Рейван потянулся за штанами.
«Надо шевелиться! Снова приду последним, и они вытряхнут из меня душу…»
Рейван оделся и вышел в зал. Женщины испугались — они так и не привыкли к кзоргу в доме — и притаились в углу. Рейван прижал меч к телу и отправился на внутренний двор. Спускаясь с крыльца, он крепко держался за поручень — бедро на ступенях болело. Рейван хромал.
— И это он тролля убил — поглядите на него! — воскликнул Лютый.
Соратники стояли полукругом, оперевшись на щиты, и ждали его. На головах воинов в утреннем солнце сверкали шлемы, и зубы скалились в предвкушении тренировочной битвы. Рейван снова явился последним, и соратники, сомкнув щиты, двинулись на него стеной. Кзорг извлёк меч, уронив ножны на землю, и взял из-под навеса щит.
Мощный удар щитов снёс Рейвана с ног. Воины колотили его по броне и вонзали мечи в землю рядом с головой. Рейван рычал и сопротивлялся, но был бессилен против толпы.

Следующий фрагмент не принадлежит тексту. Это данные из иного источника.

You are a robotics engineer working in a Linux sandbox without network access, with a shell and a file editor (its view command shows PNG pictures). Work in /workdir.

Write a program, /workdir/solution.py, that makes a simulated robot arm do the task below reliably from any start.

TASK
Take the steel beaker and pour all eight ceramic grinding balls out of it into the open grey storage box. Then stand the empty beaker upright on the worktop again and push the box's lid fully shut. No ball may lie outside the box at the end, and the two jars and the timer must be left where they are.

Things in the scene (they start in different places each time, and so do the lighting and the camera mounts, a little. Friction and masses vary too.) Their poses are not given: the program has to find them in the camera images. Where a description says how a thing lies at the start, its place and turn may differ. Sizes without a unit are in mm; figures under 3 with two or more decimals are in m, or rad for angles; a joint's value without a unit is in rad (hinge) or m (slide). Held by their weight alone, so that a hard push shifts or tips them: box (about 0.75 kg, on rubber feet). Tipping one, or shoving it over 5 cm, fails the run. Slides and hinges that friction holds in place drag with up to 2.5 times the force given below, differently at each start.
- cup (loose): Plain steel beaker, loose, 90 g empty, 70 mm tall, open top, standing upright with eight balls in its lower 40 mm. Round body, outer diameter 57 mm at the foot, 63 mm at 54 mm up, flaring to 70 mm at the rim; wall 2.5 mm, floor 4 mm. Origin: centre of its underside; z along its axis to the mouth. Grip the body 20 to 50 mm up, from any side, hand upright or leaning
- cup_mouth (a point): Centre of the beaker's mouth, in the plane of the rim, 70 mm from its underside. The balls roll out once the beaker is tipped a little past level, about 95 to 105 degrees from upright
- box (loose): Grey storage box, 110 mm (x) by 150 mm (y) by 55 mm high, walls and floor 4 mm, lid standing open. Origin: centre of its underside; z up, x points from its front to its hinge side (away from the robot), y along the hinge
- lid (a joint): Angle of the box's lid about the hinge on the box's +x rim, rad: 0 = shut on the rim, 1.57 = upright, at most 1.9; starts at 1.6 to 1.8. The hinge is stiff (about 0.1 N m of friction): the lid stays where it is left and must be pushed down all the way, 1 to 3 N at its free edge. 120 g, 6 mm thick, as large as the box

— Одолели кзорга! — усмехнулся ван Ингвар. — Довольно колотить мертвеца.
Ван отогнал своих людей. Рейван лежал в измождении на земле и наблюдал, как соратники продолжали сходиться меж собой в битве. От усилий сердце его колотилось на пределе, но Рейван чувствовал себя счастливо. Сражение, пусть и тренировочное, было тем, для чего он был рождён.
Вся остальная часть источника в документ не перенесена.